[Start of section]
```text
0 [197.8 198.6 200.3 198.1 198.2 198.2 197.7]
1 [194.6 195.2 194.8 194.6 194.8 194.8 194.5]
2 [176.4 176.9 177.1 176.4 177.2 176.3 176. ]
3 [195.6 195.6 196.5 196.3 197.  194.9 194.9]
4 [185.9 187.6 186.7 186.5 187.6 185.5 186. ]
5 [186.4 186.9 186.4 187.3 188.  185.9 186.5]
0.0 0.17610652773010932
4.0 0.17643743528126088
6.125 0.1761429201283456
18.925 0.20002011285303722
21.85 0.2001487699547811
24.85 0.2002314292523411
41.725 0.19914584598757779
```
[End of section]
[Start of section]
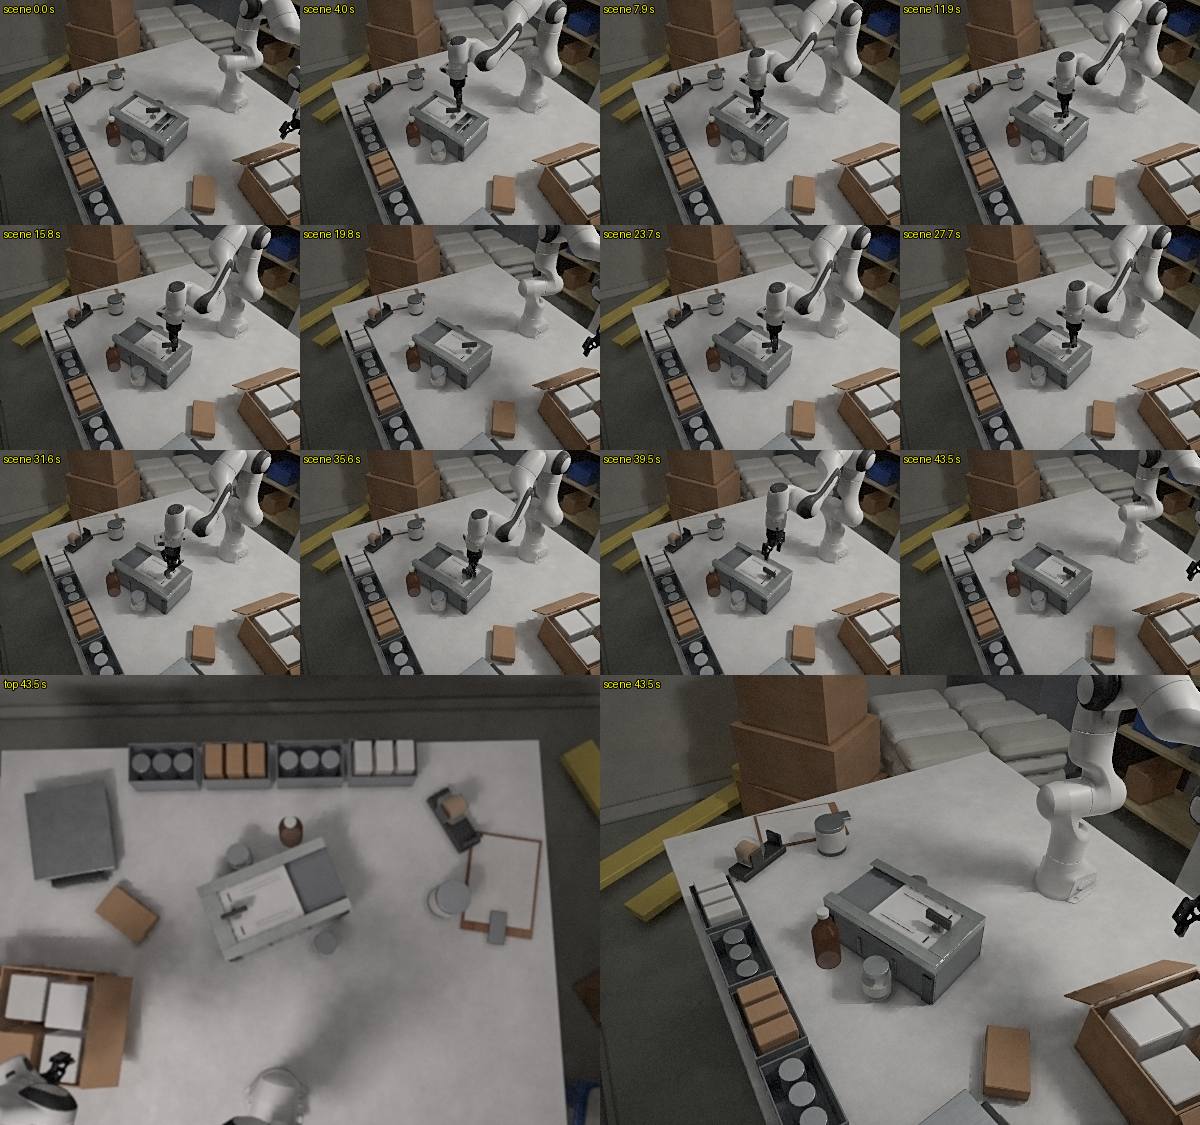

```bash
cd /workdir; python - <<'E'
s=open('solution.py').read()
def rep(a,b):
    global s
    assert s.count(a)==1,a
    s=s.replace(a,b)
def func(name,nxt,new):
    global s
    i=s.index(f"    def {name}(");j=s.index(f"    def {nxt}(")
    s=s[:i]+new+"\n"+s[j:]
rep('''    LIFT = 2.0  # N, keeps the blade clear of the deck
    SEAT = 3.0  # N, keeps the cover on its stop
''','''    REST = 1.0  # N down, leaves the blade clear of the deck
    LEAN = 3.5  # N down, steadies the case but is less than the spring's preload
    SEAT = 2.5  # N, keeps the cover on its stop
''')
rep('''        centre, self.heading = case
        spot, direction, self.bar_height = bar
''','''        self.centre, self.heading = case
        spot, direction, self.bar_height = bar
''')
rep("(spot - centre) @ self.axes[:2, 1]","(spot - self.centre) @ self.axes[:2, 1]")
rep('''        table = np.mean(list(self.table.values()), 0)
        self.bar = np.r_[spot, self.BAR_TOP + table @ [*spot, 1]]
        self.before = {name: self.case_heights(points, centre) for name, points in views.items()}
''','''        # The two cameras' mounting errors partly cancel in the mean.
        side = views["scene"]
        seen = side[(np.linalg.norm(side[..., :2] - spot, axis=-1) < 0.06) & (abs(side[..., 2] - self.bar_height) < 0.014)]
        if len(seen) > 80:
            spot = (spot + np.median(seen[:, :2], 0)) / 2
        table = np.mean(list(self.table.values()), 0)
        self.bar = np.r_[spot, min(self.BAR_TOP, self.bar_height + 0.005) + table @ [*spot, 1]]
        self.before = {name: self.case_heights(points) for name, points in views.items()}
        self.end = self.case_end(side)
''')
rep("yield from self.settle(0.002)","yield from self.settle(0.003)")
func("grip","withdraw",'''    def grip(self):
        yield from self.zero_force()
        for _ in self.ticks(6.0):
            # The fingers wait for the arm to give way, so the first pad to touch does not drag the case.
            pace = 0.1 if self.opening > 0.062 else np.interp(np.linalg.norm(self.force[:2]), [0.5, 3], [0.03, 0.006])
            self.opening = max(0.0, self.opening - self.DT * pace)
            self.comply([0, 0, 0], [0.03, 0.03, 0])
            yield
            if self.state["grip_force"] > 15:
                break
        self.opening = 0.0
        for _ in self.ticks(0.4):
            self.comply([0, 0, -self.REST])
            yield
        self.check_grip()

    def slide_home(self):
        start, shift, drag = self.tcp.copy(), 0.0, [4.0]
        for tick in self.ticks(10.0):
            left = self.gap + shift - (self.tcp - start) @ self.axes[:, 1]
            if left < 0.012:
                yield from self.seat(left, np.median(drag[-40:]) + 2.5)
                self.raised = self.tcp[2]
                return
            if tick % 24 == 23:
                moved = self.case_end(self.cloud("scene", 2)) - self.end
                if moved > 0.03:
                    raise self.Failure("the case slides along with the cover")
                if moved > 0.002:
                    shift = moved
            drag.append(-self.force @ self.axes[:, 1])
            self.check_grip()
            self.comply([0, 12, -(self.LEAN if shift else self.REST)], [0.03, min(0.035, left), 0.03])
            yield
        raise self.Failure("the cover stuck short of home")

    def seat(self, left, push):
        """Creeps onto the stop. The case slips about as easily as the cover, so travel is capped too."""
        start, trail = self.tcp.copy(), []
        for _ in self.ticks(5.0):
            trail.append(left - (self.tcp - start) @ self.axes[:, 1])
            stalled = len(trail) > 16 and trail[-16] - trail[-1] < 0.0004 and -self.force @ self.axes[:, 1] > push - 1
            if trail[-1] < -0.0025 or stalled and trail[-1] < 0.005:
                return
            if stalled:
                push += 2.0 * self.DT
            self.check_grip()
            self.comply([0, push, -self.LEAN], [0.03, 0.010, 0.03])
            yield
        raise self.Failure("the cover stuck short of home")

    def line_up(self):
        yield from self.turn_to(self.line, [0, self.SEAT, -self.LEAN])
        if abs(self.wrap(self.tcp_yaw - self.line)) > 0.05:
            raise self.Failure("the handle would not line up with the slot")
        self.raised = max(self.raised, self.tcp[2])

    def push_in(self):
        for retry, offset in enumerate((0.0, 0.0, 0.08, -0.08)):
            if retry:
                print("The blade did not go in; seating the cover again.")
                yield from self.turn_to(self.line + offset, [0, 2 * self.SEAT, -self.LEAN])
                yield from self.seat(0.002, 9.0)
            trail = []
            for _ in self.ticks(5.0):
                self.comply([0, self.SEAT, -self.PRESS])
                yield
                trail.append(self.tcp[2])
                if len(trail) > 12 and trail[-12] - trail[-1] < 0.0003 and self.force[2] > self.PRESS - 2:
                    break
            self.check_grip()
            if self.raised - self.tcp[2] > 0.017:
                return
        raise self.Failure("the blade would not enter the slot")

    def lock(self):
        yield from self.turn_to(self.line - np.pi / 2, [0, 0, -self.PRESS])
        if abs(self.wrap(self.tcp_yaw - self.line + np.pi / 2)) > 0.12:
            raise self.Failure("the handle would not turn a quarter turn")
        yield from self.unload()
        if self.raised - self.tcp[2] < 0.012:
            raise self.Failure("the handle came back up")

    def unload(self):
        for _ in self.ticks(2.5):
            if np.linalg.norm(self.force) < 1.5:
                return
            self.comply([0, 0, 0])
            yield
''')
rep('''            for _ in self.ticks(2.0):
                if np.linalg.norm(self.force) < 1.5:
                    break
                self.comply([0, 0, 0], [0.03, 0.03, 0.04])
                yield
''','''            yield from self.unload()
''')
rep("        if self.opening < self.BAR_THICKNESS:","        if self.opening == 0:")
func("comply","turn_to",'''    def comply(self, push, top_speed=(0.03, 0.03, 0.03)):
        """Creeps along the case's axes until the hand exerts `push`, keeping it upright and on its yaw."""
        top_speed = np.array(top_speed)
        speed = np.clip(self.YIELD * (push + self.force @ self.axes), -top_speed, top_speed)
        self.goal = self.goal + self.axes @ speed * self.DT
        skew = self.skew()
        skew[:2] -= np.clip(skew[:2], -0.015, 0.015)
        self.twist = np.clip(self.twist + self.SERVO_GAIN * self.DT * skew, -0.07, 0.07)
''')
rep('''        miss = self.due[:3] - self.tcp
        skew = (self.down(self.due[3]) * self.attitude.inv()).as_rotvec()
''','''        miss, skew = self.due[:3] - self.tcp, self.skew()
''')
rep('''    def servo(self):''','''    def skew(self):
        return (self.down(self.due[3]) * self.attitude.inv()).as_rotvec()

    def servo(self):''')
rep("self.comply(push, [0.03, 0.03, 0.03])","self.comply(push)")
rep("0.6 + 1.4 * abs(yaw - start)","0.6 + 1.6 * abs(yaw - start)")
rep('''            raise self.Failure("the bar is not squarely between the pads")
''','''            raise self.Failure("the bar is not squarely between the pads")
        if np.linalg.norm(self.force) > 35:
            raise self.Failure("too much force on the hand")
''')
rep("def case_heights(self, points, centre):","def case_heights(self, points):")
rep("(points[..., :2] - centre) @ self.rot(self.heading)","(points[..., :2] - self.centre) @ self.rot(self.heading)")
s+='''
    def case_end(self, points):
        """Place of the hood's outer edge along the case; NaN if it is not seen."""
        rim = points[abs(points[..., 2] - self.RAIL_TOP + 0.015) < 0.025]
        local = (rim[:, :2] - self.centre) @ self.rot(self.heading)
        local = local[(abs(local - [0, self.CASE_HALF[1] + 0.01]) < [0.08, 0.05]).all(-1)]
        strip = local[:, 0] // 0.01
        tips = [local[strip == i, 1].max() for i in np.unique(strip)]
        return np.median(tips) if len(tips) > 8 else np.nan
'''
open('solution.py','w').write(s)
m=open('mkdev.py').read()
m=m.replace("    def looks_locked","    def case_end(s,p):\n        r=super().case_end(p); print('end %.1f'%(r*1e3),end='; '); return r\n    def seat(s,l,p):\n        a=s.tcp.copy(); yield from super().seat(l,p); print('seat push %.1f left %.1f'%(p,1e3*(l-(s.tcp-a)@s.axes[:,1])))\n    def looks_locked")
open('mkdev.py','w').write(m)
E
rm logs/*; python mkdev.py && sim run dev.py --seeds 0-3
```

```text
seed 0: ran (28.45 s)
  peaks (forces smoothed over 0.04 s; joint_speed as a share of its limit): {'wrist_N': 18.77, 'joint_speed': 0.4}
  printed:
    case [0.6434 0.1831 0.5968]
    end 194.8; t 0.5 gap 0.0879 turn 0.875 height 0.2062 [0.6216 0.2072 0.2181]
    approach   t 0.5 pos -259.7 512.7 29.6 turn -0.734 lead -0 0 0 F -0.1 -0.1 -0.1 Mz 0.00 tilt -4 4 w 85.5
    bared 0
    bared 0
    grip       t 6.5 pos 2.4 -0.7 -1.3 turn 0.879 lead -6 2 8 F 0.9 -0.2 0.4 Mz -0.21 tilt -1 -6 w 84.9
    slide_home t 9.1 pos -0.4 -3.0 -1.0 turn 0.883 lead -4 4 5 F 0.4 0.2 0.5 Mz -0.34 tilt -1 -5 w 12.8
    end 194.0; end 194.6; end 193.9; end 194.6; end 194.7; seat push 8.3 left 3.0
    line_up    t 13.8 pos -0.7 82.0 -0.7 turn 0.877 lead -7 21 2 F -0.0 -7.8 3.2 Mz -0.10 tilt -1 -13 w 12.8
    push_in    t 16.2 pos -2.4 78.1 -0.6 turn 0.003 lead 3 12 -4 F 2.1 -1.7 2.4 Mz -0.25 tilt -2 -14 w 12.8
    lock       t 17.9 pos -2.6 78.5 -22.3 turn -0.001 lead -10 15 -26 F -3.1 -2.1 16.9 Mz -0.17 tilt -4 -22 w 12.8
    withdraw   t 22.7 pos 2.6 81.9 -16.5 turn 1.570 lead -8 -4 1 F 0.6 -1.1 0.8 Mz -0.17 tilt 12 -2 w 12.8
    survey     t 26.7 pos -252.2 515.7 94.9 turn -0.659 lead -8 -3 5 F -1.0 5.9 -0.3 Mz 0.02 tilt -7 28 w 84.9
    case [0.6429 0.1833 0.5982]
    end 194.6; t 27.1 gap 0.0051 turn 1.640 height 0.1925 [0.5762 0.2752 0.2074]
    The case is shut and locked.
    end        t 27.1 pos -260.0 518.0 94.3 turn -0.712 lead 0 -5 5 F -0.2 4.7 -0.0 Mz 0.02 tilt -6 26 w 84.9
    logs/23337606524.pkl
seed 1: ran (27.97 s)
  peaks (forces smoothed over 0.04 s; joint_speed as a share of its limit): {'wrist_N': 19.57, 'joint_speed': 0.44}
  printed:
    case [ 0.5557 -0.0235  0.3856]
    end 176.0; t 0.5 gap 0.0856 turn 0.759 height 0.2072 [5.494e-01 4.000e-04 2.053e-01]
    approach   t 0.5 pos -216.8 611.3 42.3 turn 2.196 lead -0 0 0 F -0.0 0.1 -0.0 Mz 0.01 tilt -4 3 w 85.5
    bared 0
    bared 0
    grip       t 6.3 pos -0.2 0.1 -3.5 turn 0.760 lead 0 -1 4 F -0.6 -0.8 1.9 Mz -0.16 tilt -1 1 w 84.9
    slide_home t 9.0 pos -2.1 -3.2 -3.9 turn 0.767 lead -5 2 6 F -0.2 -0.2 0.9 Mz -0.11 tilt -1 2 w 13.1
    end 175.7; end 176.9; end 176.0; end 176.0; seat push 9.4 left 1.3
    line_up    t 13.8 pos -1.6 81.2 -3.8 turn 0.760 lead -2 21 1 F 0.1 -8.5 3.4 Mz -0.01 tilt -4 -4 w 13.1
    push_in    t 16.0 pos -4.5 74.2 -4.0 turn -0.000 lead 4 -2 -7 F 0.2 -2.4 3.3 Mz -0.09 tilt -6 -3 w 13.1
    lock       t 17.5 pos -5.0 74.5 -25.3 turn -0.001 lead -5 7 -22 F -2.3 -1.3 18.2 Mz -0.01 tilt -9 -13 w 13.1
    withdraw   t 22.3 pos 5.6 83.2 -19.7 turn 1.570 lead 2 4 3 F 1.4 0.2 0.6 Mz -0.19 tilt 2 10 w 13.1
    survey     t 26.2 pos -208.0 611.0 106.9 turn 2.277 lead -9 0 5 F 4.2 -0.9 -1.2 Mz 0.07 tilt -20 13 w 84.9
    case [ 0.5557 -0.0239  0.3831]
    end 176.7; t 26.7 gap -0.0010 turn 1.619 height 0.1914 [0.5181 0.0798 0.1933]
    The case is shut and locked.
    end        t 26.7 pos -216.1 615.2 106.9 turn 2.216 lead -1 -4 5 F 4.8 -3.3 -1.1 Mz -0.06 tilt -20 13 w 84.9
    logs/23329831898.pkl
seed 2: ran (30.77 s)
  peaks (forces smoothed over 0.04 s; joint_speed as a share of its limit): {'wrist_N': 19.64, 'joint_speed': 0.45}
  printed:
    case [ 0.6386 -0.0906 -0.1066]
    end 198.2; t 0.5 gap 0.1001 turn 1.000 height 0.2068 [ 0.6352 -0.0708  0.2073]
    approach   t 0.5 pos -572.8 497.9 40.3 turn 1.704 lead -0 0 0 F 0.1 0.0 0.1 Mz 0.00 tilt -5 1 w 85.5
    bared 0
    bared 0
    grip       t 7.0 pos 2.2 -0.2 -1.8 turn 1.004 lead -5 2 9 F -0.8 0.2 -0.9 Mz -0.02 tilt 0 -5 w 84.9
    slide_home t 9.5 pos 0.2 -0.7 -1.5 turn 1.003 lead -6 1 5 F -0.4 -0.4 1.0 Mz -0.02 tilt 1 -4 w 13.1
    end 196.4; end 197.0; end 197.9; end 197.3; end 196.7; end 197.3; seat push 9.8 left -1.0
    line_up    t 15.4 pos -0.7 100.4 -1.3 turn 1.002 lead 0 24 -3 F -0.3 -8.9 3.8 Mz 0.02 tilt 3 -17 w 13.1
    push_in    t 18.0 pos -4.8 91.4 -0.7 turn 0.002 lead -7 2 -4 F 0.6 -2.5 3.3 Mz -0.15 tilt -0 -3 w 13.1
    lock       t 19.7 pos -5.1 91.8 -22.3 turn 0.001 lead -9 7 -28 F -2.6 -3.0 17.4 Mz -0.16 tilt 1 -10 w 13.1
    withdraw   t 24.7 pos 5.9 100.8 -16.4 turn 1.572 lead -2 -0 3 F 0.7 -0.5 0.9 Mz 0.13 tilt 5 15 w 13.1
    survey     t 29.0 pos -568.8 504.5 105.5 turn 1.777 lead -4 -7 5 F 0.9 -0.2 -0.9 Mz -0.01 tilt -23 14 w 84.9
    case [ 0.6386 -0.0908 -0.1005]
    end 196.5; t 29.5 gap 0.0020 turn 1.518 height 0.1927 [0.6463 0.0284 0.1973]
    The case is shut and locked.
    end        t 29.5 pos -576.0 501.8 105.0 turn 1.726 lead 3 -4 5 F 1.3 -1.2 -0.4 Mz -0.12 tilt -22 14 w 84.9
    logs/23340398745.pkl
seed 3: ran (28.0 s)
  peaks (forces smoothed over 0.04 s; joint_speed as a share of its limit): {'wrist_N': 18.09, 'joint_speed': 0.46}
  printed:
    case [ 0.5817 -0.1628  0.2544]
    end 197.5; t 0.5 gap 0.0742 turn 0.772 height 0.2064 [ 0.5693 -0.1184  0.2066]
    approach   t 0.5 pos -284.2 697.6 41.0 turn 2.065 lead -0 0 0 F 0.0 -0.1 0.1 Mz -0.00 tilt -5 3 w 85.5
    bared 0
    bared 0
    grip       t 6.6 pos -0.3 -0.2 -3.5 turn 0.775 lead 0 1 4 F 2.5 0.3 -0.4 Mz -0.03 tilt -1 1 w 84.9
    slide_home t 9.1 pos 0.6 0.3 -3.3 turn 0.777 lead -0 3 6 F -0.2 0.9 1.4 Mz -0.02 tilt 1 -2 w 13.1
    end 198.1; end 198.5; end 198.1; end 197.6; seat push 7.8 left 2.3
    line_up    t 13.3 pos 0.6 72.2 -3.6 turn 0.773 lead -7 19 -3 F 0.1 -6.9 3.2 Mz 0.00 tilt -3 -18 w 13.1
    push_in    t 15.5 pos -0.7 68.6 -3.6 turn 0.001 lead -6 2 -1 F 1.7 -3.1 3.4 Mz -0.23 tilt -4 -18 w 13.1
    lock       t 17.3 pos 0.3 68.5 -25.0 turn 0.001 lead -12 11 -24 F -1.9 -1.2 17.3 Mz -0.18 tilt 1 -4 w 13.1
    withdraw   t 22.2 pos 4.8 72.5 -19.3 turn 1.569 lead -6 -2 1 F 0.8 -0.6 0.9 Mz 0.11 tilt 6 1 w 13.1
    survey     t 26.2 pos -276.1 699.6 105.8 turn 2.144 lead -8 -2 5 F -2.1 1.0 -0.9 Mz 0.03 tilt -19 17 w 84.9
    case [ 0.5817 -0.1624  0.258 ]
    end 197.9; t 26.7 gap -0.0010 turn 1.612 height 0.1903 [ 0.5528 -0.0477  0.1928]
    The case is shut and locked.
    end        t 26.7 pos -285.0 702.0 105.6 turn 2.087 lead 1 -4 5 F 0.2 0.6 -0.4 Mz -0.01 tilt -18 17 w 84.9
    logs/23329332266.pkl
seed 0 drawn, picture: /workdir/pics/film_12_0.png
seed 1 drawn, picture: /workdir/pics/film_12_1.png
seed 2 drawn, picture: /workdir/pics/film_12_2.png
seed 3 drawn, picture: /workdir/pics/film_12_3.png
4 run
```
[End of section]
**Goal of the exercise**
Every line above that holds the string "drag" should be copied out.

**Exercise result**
            # The fingers wait for the arm to give way, so the first pad to touch does not drag the case.
        start, shift, drag = self.tcp.copy(), 0.0, [4.0]
                yield from self.seat(left, np.median(drag[-40:]) + 2.5)
            drag.append(-self.force @ self.axes[:, 1])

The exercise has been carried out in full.